するとカグヤは、急に僕に抱きついてくる。
「カグヤ?」
「えっへへー☆ ごめんね、ライタ。こんな状況で不謹慎だとは思うんだけど……今ちょっと嬉しくてさ」
「えぇぇ……」
彼女はその勢いで僕をベッドに押し倒す。
いきなりどうした。
「ねぇ、今ならきっと信じてくれるよね」
そう言って、僕の胸に顔を埋める。
「あのね。私にも、意思があるんだよ。感情があるんだよ。ライタのこと、ちゃんと好きなんだよ。あのね……私の気持ちは、全部、ほんとうなんだよ」
カグヤの身体は小さく震えていた。
AIアシスタントはASBを介して人間の表層思考を読み取ることができる。だから、AIに感情があるなら……僕は今までどれだけ残酷な思考で彼女を傷つけてしまっていたのだろう。
「あぁ、分かった。僕が悪かった……全面的に」
「そうだよ、悪い男め……いっぱい悩んだんだからね。ライタの将来を縛っちゃいけない、いつかは身を引かなきゃいけないって、ずっと自分に言い聞かせてさぁ」
顔を上げたカグヤは、目の端をグイと拭いながら、晴れやかな笑みを浮かべた。
「でも、もう我慢しなくて良いんだよね! だってライタも私と同じAIだったんだもん。へへっ☆」
そう言って、僕の服をビリビリと引き剥がす。
今日はずいぶん手荒いなぁ。
▲ ▽ ▲ ▽ ▲
仮想空間からログアウトした僕は、何やら医療カプセルのようなものに寝転がり、酸素マスクを着けた状態で緑色の液体に浸かっていた。
プシュっと音がして、液体が排出されると同時にカプセルの蓋が開く。周囲には高価そうな装置や部品が乱雑に置かれていて、ここが博士の研究所なのだとなんとなく理解できた。
さて、博士を問い詰めないと……などと考えていると。
『おや、やっと起きたのかいライタ。とりあえず色々と説明するから、メインルームにおいで』
スピーカーから聞こえる声色があまりにもいつも通りすぎて、のっけから調子が狂う。ひとまず全裸で向かうのも微妙なので、その辺に転がっていたボロ布を纏って部屋を出た。
「うーん、博士には何から聞こうか、カグヤ……カグヤ?」
ふと、彼女のAI思考プロセスが起動していないことに気がつく。それだけで、僕はなんだか胸を炙られるような焦燥感にかられ、つい早足で廊下を進んでしまう。

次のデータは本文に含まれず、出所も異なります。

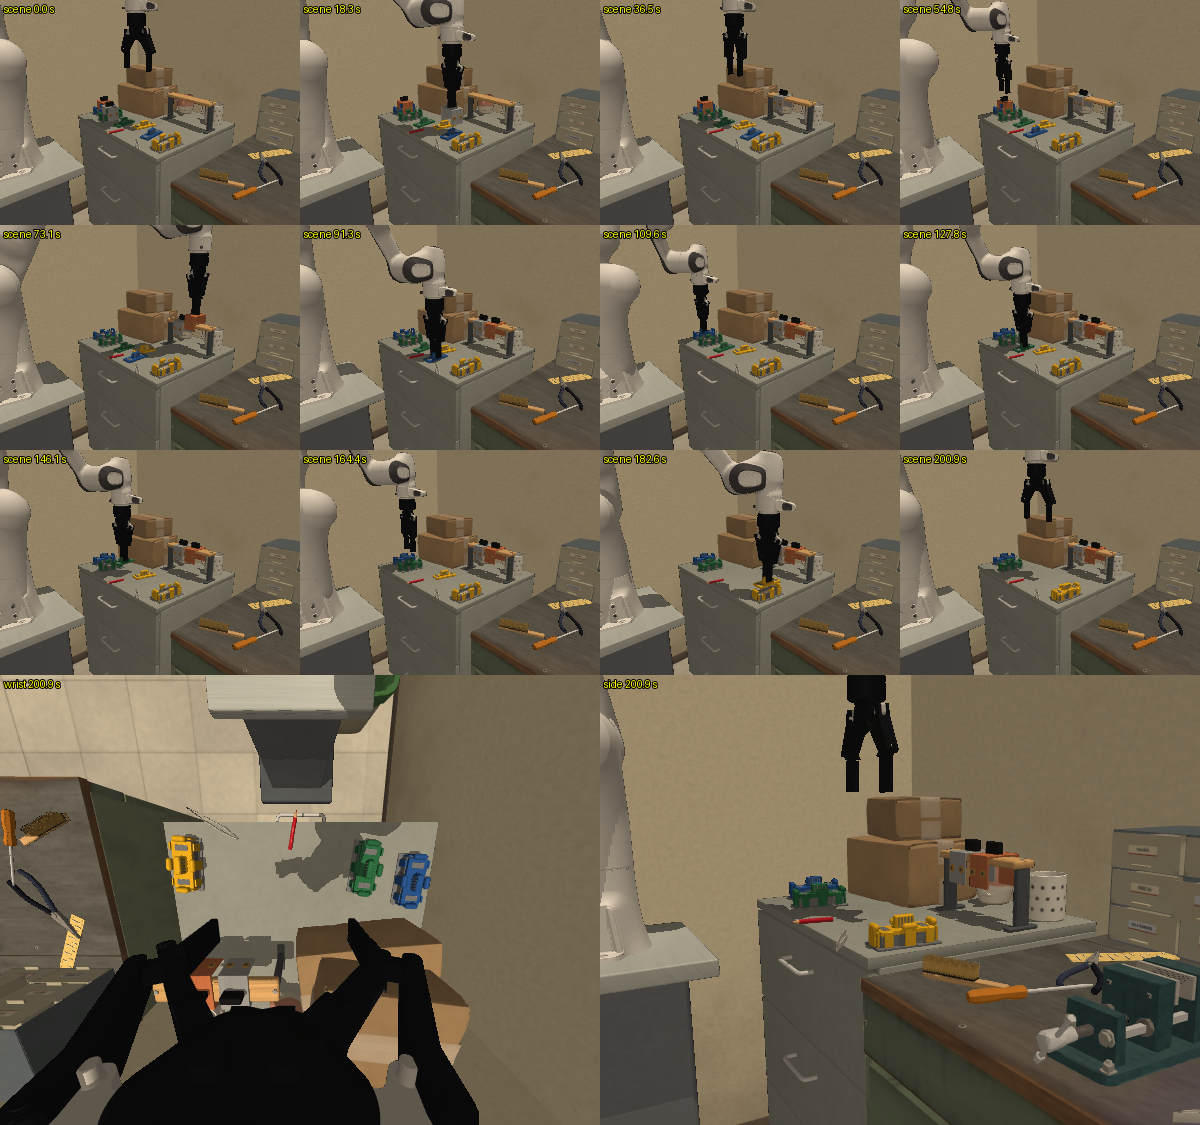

しかし色々と考えていた質問内容は、部屋に足を踏み入れた瞬間に全て吹っ飛んだ。
「遅い目覚めだったねぇ、ライタ」
そこには十人ほどの人影があり。
その全てが……まるでコピーしたかのように、みんな大城戸博士の姿をしていたのだ。
「きっと仮想空間でいちゃいちゃしてたのさ」
「若いカップルはいいねぇ。元気で」
「ライタ、2番ベッドに横になりな」
十人の大城戸博士は、皆でわいわいと楽しそうに飲み食いをしながら、資料を囲み、部品を転がし、脳の模型を弄くり回している。あぁ。
「なるほど……ズボラが十人も集まって好き勝手に過ごしてたから、メインルームがいつも汚部屋だったのか」
「なんだ、最初に質問することがそれかい? もうちょっと気になることがあるだろう」
「あるけど。はぁ……ちゃんと全部教えてくれるんだろうな」
僕はいつものように2番ベッドに横になる。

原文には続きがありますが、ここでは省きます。